Die Teilnehmer verstehen die grundlegenden Konzepte und Zusammenhänge des Qualitätsmanagements, der Risikobeherrschung und der Qualitätssicherung, einschließlich der Bedeutung klar beschriebener Anforderungen und Zuständigkeiten. Sie kennen zentrale Methoden, Modelle und Normen wie das V‑Modell, den Produktlebenszyklus, die Grundgedanken und Kernprozesse von DIN EN ISO 9001, HACCP („Hazards and Critical Control Points“) und GMP („Good Manufacturing Practice“) sowie ausgewählte messtechnische Verfahren der Qualitätskontrolle in der Batteriefertigung.
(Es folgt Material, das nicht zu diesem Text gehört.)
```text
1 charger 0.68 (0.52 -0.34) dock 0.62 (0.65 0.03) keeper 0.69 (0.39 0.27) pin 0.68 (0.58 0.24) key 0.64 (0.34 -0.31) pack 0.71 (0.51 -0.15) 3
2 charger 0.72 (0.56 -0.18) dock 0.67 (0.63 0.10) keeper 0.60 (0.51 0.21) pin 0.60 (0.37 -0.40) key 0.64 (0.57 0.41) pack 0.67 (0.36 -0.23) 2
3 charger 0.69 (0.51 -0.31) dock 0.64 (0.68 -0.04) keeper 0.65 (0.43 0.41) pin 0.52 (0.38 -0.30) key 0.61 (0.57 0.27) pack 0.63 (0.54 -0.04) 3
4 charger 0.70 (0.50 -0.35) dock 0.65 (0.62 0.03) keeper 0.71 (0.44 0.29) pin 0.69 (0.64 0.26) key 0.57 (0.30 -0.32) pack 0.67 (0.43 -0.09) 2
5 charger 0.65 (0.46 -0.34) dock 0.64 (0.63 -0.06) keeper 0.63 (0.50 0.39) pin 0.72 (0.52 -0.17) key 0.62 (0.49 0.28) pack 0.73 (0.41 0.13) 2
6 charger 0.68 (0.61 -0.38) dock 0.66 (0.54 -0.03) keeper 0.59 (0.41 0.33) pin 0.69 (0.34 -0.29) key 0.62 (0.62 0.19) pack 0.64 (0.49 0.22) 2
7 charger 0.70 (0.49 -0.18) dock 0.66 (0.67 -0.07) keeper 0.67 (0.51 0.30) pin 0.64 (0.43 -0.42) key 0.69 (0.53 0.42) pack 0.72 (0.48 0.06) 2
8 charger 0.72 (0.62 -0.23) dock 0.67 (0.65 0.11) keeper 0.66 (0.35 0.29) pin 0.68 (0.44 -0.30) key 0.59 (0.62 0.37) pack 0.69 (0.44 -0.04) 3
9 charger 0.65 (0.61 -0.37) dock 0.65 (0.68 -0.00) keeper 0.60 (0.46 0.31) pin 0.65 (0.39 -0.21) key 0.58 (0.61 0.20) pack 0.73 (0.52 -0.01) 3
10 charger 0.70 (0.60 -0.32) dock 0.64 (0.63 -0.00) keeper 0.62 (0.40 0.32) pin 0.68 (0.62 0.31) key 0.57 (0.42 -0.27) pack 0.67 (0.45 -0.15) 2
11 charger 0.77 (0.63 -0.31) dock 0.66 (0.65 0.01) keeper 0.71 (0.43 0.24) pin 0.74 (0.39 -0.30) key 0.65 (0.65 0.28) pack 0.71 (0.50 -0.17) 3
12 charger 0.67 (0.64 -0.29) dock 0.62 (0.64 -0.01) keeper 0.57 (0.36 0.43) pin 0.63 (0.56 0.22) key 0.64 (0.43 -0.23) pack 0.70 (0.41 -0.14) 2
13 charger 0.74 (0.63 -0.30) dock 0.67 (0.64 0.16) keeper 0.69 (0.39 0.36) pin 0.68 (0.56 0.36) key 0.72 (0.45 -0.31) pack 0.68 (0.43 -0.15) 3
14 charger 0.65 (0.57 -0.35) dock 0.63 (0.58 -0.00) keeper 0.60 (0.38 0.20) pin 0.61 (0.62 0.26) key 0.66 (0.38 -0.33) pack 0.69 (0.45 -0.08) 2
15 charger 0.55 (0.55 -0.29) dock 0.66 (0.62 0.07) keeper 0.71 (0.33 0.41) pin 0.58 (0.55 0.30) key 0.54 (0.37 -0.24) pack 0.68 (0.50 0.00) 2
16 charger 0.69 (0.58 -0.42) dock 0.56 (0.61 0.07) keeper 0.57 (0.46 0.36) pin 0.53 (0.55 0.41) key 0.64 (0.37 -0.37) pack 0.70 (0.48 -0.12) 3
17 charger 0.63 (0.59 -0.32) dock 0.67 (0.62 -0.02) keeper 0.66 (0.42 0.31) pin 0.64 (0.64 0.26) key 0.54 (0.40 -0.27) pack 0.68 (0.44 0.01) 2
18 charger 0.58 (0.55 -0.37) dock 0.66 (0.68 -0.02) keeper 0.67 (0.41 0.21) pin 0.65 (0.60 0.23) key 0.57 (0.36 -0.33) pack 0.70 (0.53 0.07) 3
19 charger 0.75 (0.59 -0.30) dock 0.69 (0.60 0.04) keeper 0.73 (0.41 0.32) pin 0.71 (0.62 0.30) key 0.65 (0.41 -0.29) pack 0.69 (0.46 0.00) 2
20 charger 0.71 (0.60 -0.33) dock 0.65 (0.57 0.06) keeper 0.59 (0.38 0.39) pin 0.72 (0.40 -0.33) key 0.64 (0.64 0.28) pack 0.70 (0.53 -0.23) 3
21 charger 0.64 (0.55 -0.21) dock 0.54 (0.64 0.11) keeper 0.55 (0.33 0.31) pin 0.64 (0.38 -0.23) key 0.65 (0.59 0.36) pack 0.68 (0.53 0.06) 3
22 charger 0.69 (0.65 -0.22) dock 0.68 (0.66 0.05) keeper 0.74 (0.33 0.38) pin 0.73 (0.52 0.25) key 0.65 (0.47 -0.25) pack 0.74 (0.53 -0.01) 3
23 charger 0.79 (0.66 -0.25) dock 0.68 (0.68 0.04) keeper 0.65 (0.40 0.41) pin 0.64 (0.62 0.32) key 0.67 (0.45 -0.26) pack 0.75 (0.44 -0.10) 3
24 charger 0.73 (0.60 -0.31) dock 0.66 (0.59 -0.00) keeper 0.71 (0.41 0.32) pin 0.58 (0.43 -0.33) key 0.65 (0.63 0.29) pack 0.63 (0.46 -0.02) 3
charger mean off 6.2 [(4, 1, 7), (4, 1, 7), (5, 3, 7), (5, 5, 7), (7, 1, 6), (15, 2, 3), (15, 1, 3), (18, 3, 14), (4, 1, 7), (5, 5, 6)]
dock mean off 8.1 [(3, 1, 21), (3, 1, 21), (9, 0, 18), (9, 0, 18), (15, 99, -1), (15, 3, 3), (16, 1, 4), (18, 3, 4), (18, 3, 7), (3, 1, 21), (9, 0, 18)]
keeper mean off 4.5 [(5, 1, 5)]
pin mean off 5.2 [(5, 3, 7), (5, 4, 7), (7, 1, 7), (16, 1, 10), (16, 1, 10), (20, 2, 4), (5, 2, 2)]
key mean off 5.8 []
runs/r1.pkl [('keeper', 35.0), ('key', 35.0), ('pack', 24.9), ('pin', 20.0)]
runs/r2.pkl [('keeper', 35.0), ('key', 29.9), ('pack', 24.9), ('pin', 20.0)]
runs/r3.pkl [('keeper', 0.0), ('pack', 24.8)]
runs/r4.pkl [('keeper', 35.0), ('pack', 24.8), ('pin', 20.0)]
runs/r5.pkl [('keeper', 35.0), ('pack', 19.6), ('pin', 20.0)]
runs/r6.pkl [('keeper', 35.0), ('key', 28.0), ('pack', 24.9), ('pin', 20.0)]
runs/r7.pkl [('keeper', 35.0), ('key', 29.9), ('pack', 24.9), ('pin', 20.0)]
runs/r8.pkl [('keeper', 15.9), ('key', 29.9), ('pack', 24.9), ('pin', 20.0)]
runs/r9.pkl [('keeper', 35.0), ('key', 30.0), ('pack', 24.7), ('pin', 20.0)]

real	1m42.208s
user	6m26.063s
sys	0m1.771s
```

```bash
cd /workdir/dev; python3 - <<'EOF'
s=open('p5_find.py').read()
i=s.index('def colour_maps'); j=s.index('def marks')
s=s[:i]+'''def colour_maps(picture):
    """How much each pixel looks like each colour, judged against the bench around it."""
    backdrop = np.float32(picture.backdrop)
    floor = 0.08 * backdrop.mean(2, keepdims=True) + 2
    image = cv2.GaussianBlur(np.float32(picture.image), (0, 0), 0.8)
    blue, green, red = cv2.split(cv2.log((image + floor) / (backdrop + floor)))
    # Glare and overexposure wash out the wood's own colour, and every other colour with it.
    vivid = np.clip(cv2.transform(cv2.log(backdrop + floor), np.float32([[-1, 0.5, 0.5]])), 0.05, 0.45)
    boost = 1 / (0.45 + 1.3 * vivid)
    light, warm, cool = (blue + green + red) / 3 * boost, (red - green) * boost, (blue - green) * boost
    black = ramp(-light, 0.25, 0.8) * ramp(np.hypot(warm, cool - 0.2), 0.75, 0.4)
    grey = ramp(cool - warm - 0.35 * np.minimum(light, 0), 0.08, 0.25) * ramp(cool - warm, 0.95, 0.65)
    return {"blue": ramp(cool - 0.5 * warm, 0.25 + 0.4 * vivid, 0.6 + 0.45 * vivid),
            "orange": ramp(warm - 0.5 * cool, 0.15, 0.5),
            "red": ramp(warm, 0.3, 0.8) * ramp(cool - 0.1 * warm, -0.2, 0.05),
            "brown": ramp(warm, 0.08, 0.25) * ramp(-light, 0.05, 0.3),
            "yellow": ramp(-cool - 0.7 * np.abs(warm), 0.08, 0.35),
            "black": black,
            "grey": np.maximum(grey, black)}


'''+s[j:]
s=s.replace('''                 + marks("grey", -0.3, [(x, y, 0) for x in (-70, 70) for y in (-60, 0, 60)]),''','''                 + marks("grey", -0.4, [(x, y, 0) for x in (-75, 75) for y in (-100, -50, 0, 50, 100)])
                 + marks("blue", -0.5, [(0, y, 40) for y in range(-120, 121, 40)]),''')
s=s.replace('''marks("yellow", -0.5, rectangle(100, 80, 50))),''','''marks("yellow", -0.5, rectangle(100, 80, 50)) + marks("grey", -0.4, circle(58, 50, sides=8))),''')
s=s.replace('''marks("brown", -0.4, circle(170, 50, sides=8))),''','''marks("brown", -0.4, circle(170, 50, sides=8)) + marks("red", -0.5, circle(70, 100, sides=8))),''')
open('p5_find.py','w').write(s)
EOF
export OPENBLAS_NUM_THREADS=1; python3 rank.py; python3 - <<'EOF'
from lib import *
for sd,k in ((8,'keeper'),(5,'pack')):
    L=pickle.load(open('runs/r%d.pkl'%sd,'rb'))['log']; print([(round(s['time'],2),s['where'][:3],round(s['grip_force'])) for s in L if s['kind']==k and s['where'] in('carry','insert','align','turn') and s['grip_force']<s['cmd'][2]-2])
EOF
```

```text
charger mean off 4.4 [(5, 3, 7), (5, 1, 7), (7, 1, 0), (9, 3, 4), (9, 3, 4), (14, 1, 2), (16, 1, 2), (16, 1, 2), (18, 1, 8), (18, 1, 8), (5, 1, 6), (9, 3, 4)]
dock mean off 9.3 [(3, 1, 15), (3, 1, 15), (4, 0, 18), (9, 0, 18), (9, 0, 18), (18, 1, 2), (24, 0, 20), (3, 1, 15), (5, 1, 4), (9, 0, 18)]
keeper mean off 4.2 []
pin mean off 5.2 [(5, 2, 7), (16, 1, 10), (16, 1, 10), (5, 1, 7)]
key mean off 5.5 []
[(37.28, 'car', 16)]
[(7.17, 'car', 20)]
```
Vorteile für Teilnehmer und Unternehmen

  • Kompakte Schulung für wichtige Aspekte des Qualitätsmanagements
  • Kompakte Einführung in wichtige Methoden, Modelle und Normen
  • Beispiele für Qualitätskontrolle aus der Batterieproduktion

Inhalte

Qualitätssicherung, Risikobewertung, Qualitätsmanagement

  • Grundlagen
    • Qualitätsbegriffe
    • Qualitätssicherung und Qualitätsmanagement
      • Grundbegriffe, Zielsetzungen
      • Abgrenzung Qualitätssicherung / Qualitätsmanage­ment / Qualitätskontrolle
      • Abgrenzung Struktur-, Prozess- und Ergebnisqualität
      • Qualitätsregelkreis, PDCA-Zyklus
    • Abgrenzung Verifizierung, Qualifizierung, Validierung
    • Begriff und Grundelemente des Produktlebenszyklus
    • Abgrenzung Gefahr, Gefährdung, Gefährdungssituation, Risiko
    • Risikobewertung und Risikomanagement
    • Kritikalität: Begriff, methodengeleitete Abstufung, Anwen­dung
    • Fehlerarten: Produkt- und Prozessfehler, Sicherheits- und Haftungsaspekte, Lebensdauer
    • Beispiele für Fehlerfolgen: Batteriebrände, Produktrückruf, Imageschaden
  • Aufstellen überprüfbarer Anforderungen und ihre Überprüfung, Messbarmachung, HACCP als abstraktes Prinzip
  • Grundgedanken und Kernprozesse eines Qualitätsmanagementsystems am Beispiel der DIN EN ISO 9001
  • Bedeutung von Rollen und Verantwortlichkeiten in einem Qualitätsmanagementsystem
  • Grundidee des Kontinuierlichen Verbesserungsprozesses
  • GMP und ihre Säulen als Verwirklichung von PDCA

Methoden und Messtechnik in der Qualitätskontrolle

  • Anwendungsbereiche der Qualifizierung und Validierung
  • Messmittelfähigkeit, Kalibrierung, Justage
  • messtechnische Grundprinzipien in der Batterieproduktion, zerstörungsfreie und zerstörende Prüfverfahren
  • Beispiele: Produkt- und Prozessfehler, Sicherheits- und Haftungsaspekte, Lebensdauer

Ausgewählte Qualitätsprozesse

  • Lieferantenqualifizierung mit Beispielen
  • Abweichungen, Reklamationen, CAPA mit Beispielen
  • Risikomanagement-Prozess nach dem Inverkehrbringen („nachgelagerte Phase“)

Lernziele

Die Teilnehmer

  • kennen Grundbegriffe des Qualitätswesens und der Risikobeherrschung und verstehen deren Bedeutung für Erfolg und Misserfolg eines Wirtschaftsunternehmens;
  • verstehen die Bedeutung des Aufstellens überprüfbarer Anforderungen, ihrer Messbarmachung und ihrer Überprüfung als Voraussetzungen wirksamer Qualitätssicherung;
  • verstehen die Bedeutung begrifflicher Klarheit und sprachlicher Eindeutigkeit für den Arbeitserfolg in einem qualitätsgesicherten Arbeitsumfeld;
  • kennen das V-Modell als Projektmethodik der stufenweisen Aufstellung und Überprüfung von Vorgaben und können die verwendeten Nachweisverfahren nach Art und Zweck voneinander abgrenzen;
  • kennen den Begriff des Produktlebenszyklus und Art und Sitz zugehöriger Qualitätssicherungsmaßnahmen;
  • können die Begriffe Qualitätssicherung, Qualitätskontrolle und Qualitätsmanagement voneinander abgrenzen;
  • kennen Kernelemente eines Qualitätsmanagementsystems am Beispiel der DIN EN ISO 9001 und der Guten Herstellungspraxis (Good Manufacturing Practice, GMP);
  • verstehen die Bedeutung der eigenen Haftung innerhalb des Qualitätsmanagements und verstehen die Notwendigkeit der Grenzziehung (Verantwortungsabgrenzung);
  • verfügen über einen anfänglichen Einblick in ausgewählte Grundmethoden der Messtechnik und zugehörige Beispiele aus der Qualitätskontrolle der Batteriefertigung.

 

Mittagsverpflegung auf Selbstzahlerbasis vor Ort möglich.

Alle Teilnehmer erhalten eine Teilnahmebescheinigung.

Die Teilnahme am Seminar ist kostenfrei (durch die Förderung des BMWE).